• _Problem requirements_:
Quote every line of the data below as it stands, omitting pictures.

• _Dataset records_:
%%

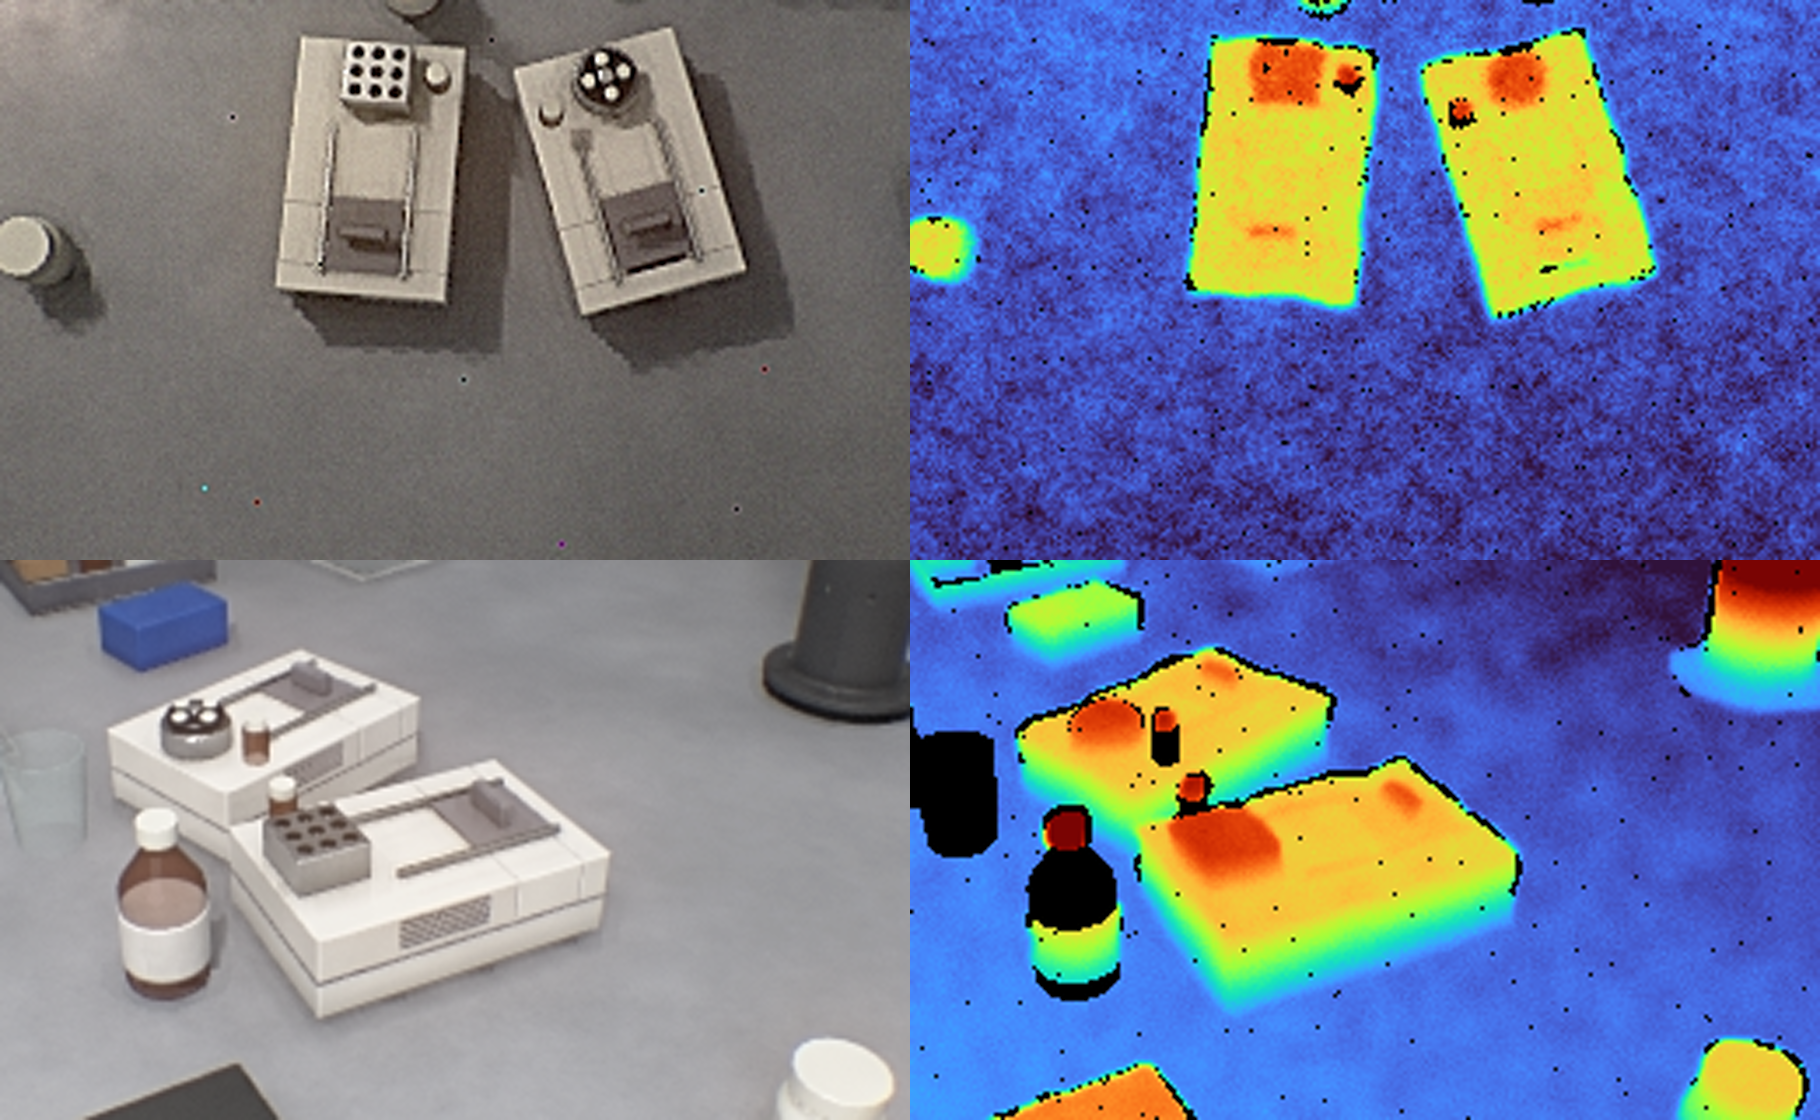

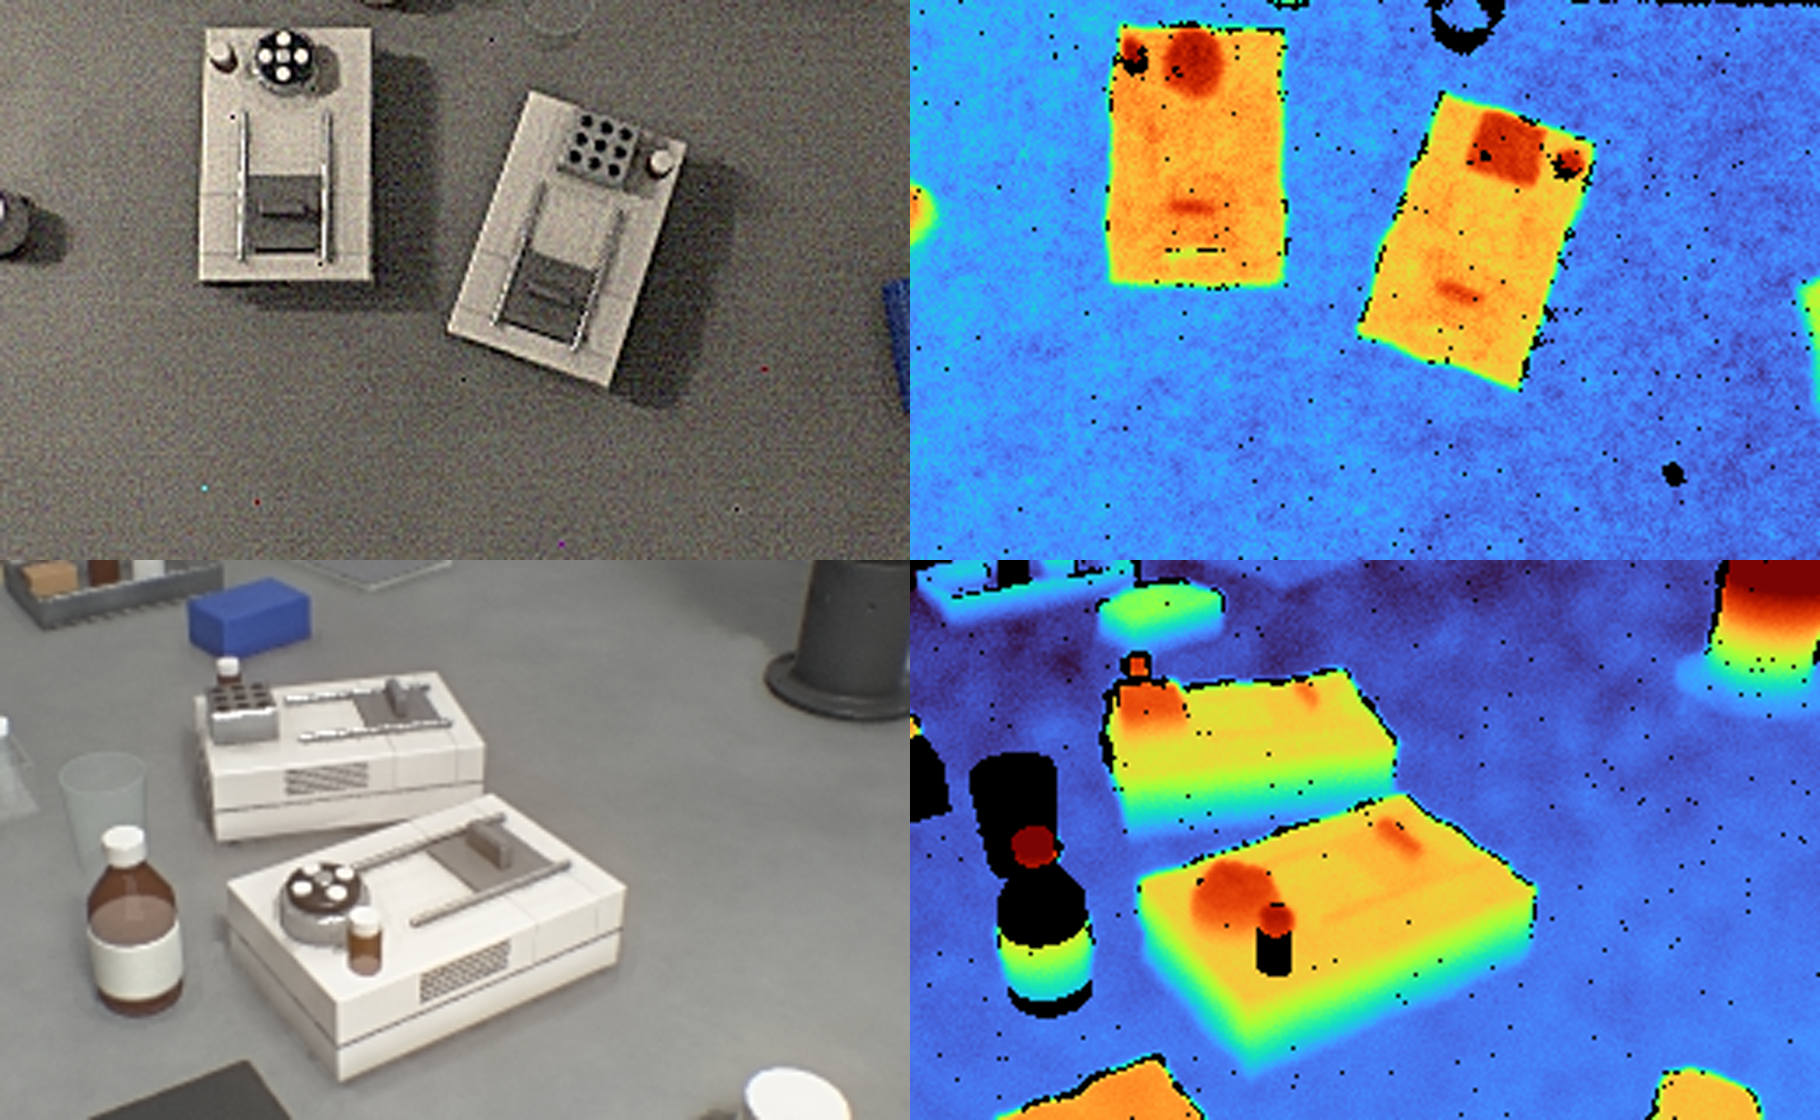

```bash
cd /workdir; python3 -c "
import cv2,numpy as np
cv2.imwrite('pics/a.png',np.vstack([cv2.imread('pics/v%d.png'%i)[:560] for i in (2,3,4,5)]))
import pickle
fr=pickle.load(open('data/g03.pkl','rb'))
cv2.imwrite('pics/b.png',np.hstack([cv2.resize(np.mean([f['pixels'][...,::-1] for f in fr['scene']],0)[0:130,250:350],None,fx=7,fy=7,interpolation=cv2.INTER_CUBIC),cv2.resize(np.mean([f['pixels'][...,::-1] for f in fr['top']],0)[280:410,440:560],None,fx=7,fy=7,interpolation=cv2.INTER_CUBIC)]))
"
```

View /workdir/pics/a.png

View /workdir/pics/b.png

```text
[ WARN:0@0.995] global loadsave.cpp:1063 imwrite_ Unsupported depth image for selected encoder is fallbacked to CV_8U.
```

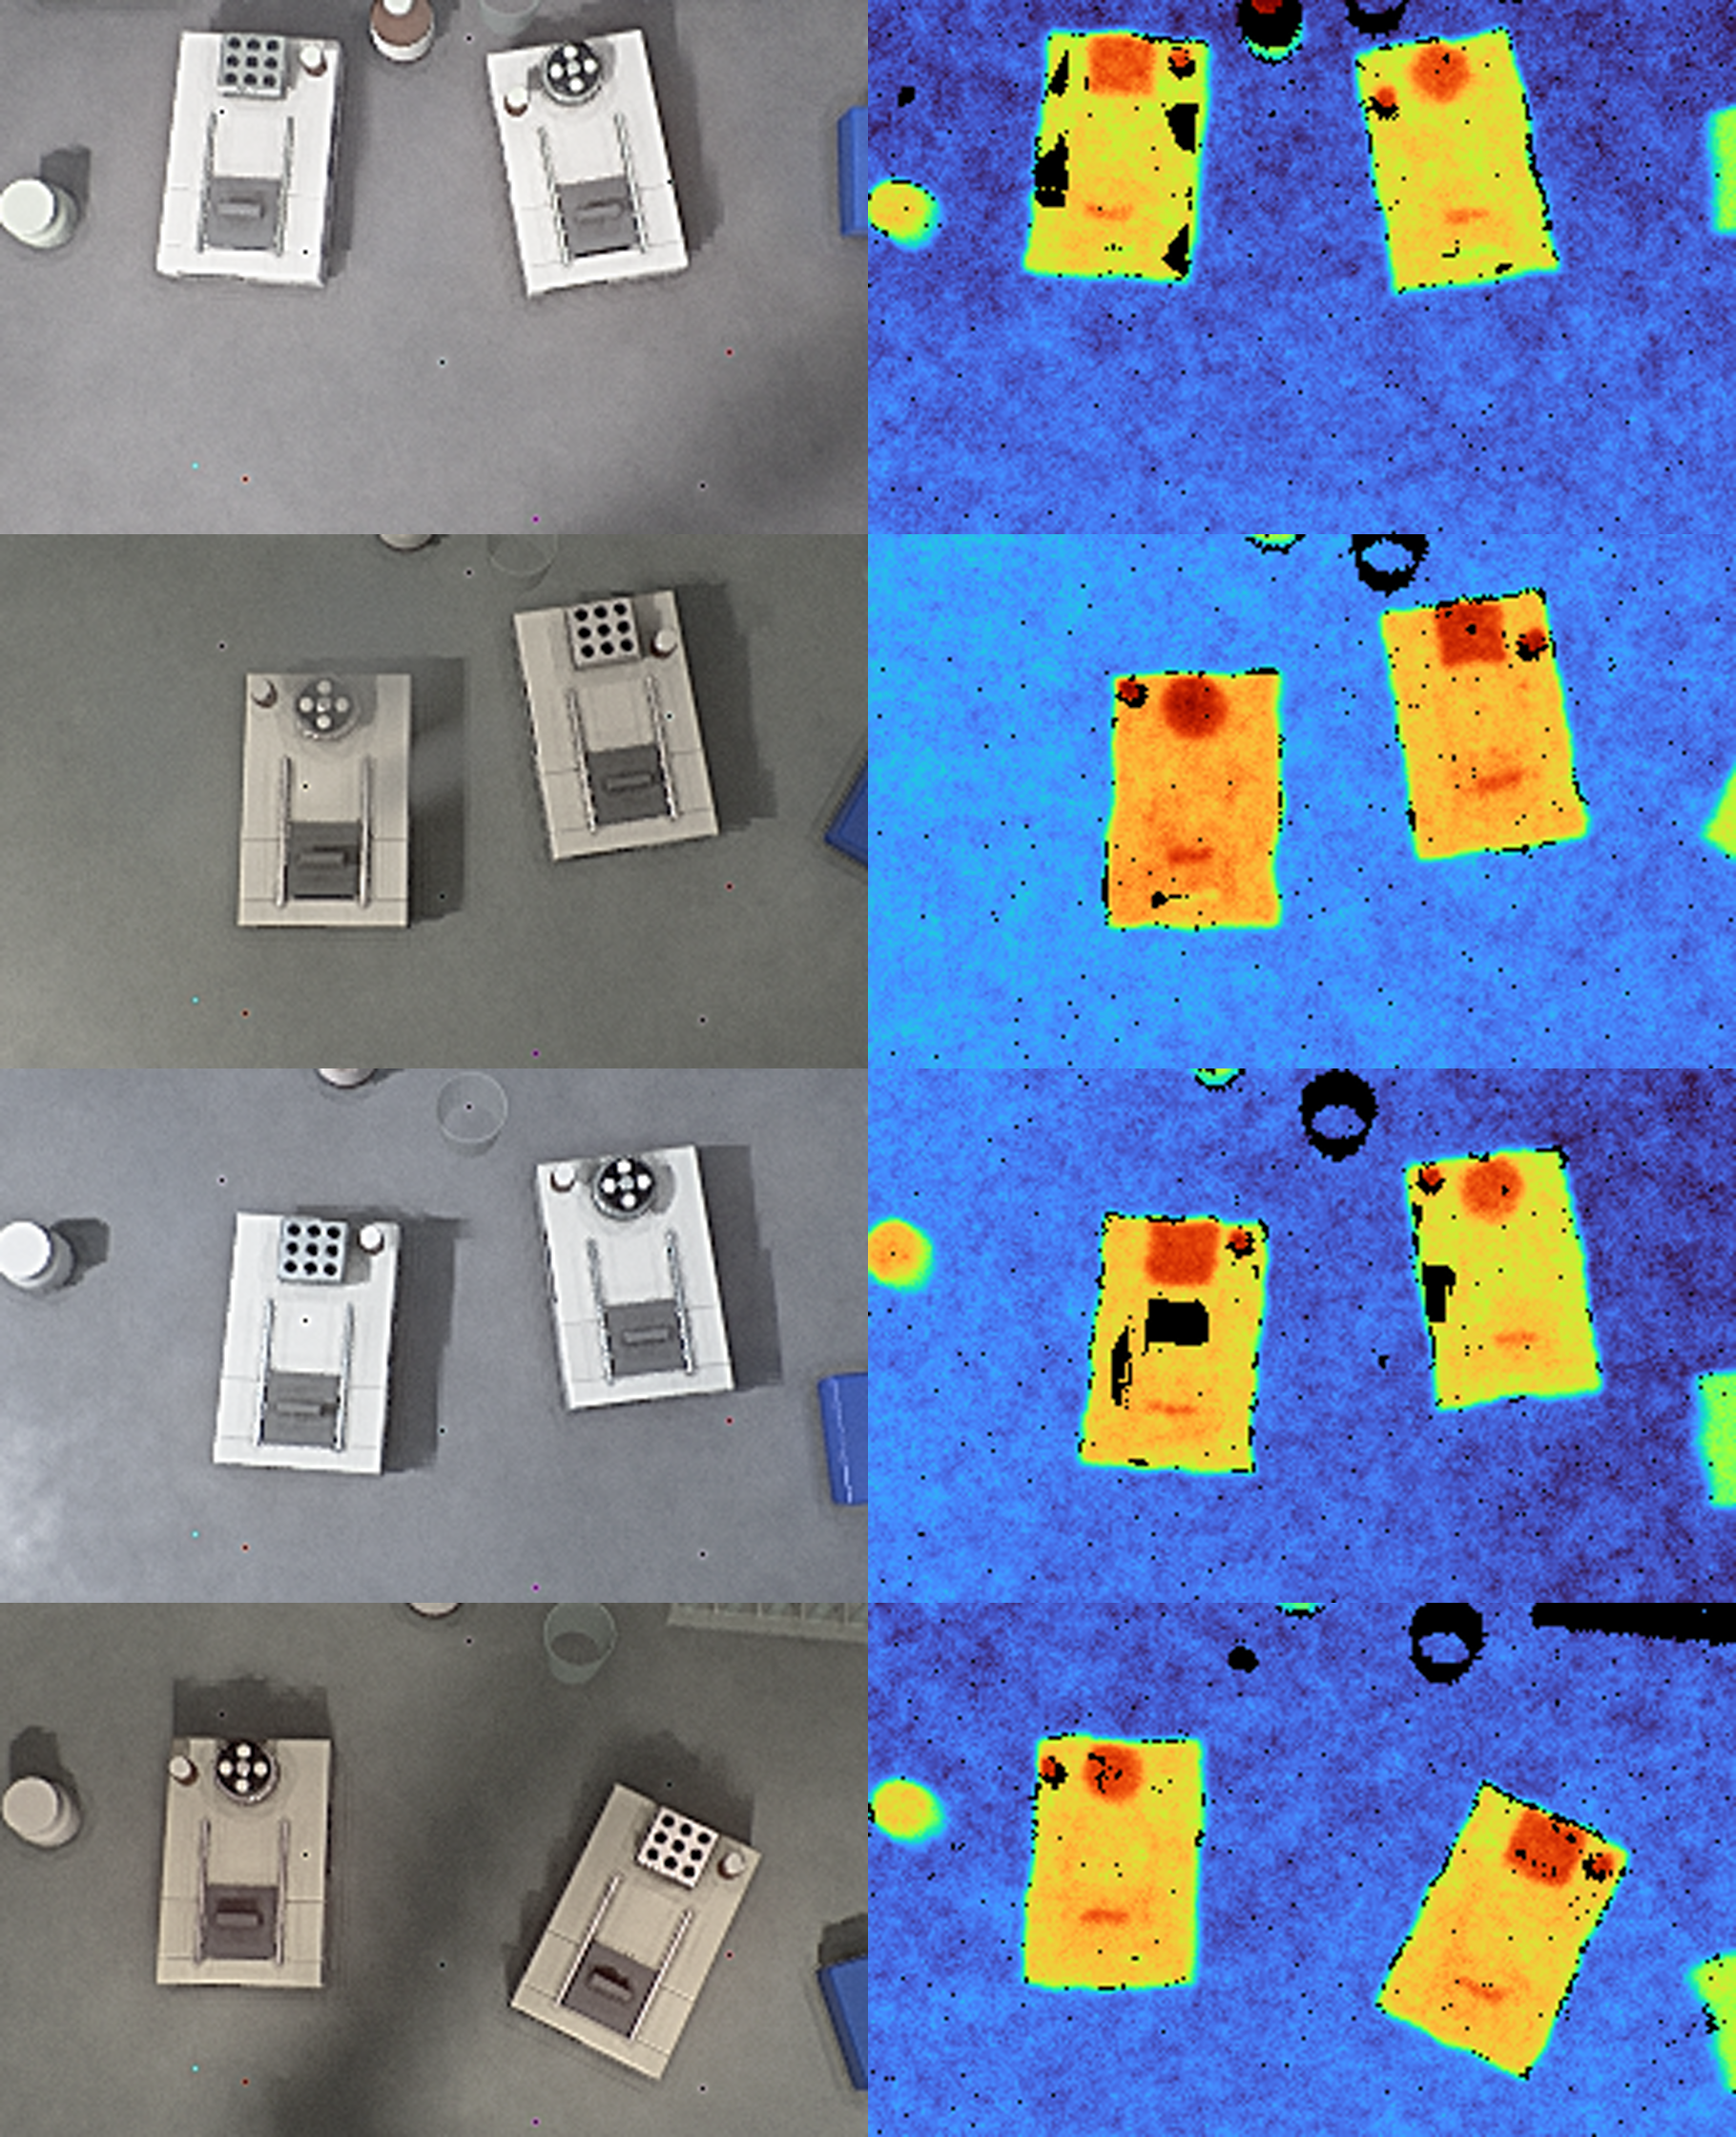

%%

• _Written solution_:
```bash
cd /workdir; python3 -c "
import cv2,numpy as np
cv2.imwrite('pics/a.png',np.vstack([cv2.imread('pics/v%d.png'%i)[:560] for i in (2,3,4,5)]))
import pickle
fr=pickle.load(open('data/g03.pkl','rb'))
cv2.imwrite('pics/b.png',np.hstack([cv2.resize(np.mean([f['pixels'][...,::-1] for f in fr['scene']],0)[0:130,250:350],None,fx=7,fy=7,interpolation=cv2.INTER_CUBIC),cv2.resize(np.mean([f['pixels'][...,::-1] for f in fr['top']],0)[280:410,440:560],None,fx=7,fy=7,interpolation=cv2.INTER_CUBIC)]))
"
```

View /workdir/pics/a.png

View /workdir/pics/b.png

```text
[ WARN:0@0.995] global loadsave.cpp:1063 imwrite_ Unsupported depth image for selected encoder is fallbacked to CV_8U.
```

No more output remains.